Aflevering 45, gepubliceerd op 08-11-2018 geschreven door mr. drs. W.A.P Nieuwenhuizen
De staatssecretaris van Financiën heeft op 25 oktober 2018 de nota naar aanleiding van het verslag van het wetsvoorstel Wet implementatie artikel 1 richtlijn elektronische handel naar de Tweede Kamer gestuurd. De staatssecretaris gaat in de nota naar aanleiding van het verslag in op vragen en opmerkingen vanuit de Kamer.

NTFR 2018/2547 - Antwoorden op Kamervragen over amateurmuziekverenigingen en verbonden steunverenigingen

Aflevering 45, gepubliceerd op 08-11-2018 geschreven door dr. D. Molenaar
De staatssecretaris van Financiën stuurt de Tweede Kamer antwoorden op Kamervragen over berichten dat belastinginspecteurs amateurmuziekverenigingen en verbonden steunverenigingen aan een belastinginspectie onderwerpen. Amateurmuziekverenigingen zijn in beginsel vrijgesteld van btw. Dit geldt alleen voor zover de vereniging prestaties verricht die karakteristiek zijn voor amateurmuziekverenigingen. De vrijstelling is niet van toepassing als een muziekvereniging winst beoogt en in concurrentie treedt met ondernemers die winst beogen. Een supportersvereniging of steunstichting kan geen gebruik maken van deze vrijstelling.

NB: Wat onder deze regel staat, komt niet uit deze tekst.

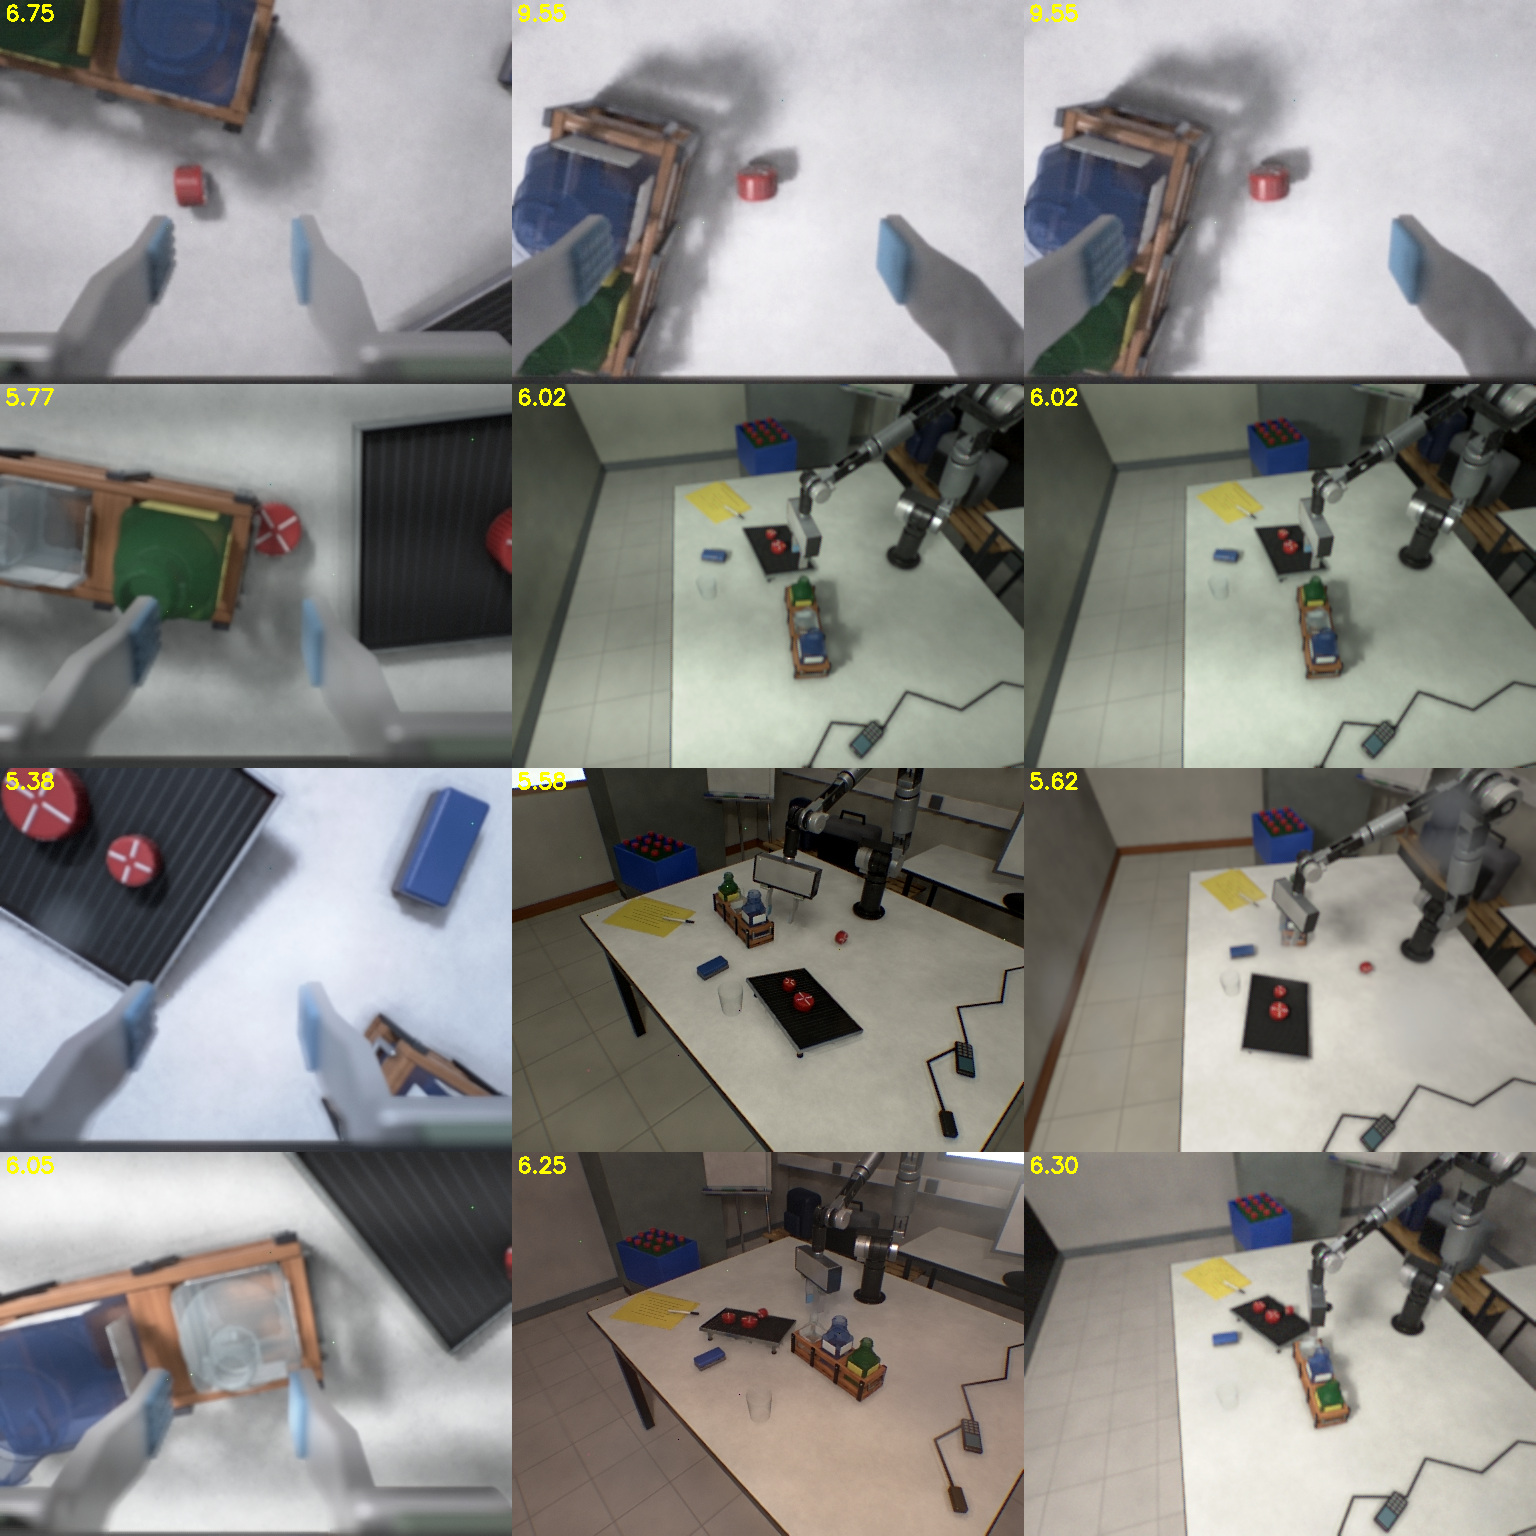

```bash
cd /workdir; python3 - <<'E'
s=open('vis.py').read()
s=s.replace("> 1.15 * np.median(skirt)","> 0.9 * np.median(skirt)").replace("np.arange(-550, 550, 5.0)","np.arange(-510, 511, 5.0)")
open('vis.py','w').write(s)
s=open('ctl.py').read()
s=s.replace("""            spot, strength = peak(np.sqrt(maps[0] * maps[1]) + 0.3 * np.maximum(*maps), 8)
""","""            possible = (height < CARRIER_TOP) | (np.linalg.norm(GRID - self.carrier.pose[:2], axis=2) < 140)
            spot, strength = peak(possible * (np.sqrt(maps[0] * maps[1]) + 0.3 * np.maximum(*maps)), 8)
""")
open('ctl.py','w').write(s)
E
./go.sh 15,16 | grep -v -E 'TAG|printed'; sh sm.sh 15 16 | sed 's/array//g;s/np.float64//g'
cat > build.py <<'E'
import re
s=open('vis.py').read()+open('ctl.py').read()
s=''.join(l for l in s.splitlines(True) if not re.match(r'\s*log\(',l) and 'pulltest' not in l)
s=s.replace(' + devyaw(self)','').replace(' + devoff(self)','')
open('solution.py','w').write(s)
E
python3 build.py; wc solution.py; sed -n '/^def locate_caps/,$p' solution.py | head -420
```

NTFR 2018/2548 - Bezwaarschriften privégebruik auto

Aflevering 45, gepubliceerd op 08-11-2018 geschreven door mr. drs. W.A.P Nieuwenhuizen
De staatssecretaris informeert de Kamer over hoeveel ondernemers niet tijdig een bezwaarschrift of nadere onderbouwing van een ingediend bezwaarschrift inzake privégebruik auto hebben ingediend.

NTFR 2018/2549 - Nota naar aanleiding van het verslag bij het wetsontwerp Wet aanpassing kansspelbelasting voor sportweddenschappen (35 031)

Aflevering 45, gepubliceerd op 08-11-2018
De staatssecretaris van Financiën heeft op 25 oktober 2018 de nota naar aanleiding van het verslag van het wetsvoorstel Wet aanpassing kansspelbelasting voor sportweddenschappen naar de Tweede Kamer gestuurd. De staatssecretaris gaat in de nota naar aanleiding van het verslag in op vragen en opmerkingen vanuit de Kamer. Het wetsvoorstel Wet aanpassing kansspelbelasting voor sportweddenschappen hebben we behandeld in NTFR 2018/2199.

NTFR 2018/2551 - Nieuwe inkeerregeling leidt er niet toe dat 'eerder begane feiten' zwaarder worden bestraft

ECLI:NL:HR:2018:2041, datum uitspraak 02-11-2018, publicatiedatum 02-11-2018
Aflevering 45, gepubliceerd op 08-11-2018 met annotatie van mr. V.S. Huygen van Dyck-Jagersma
Belanghebbende heeft in 2014 met toepassing van de inkeerregeling de inspecteur geïnformeerd over haar Zwitserse bankrekeningen. Met de inspecteur is overeengekomen dat de correcties op de aanslagen IB 2001 t/m 2013 worden geformaliseerd in een navorderingsaanslag IB 2013. Daarbij zijn tevens vergrijpboetes van 30% opgelegd over de jaren 2001 tot en met 2011. Tot 2 juli 2009 was in art. 67n AWR echter bepaald dat bij vrijwillige inkeer geen boete kon worden opgelegd. In geschil is of het opleggen van een boete voor de jaren 2001 t/m 2008 in strijd is met art. 7 EVRM (geen straf zonder wet). De Hoge Raad oordeelt dat de inkeerregeling weliswaar valt onder de werking van art. 7 EVRM, maar dat de wijziging in het inkeerregime niet daarmee strijdig is. Ook voor de jaren 2001 t/m 2008 kon op grond van art. 67d AWR voor het opzettelijk doen van een onjuiste aangifte immers een boete worden opgelegd. De aan de inkeerregeling van art. 67n AWR te ontlenen verwachting omtrent het al dan niet belopen van een vergrijpboete moet niet worden beoordeeld naar het moment waarop de onjuiste aangifte is gedaan, maar naar het moment van inkeer. Bij de wijziging van de inkeerregeling op 2 juli 2009 is een overgangsregeling getroffen die erop neerkwam dat de oude inkeerregeling van toepassing bleef op aangiften die vóór 1 januari 2010 waren gedaan. Belanghebbende was daardoor in de gelegenheid zijn gedrag af te stemmen op de wetswijziging. Deze wijziging was voor belanghebbende dus niet onvoorzienbaar. Niet gezegd kan worden dat de vanaf 1 januari 2010 geldende inkeerregeling ertoe leidt dat ‘eerder begane feiten’ zwaarder worden bestraft dan voorzienbaar was op het moment dat de aangiften opzettelijk onjuist worden gedaan.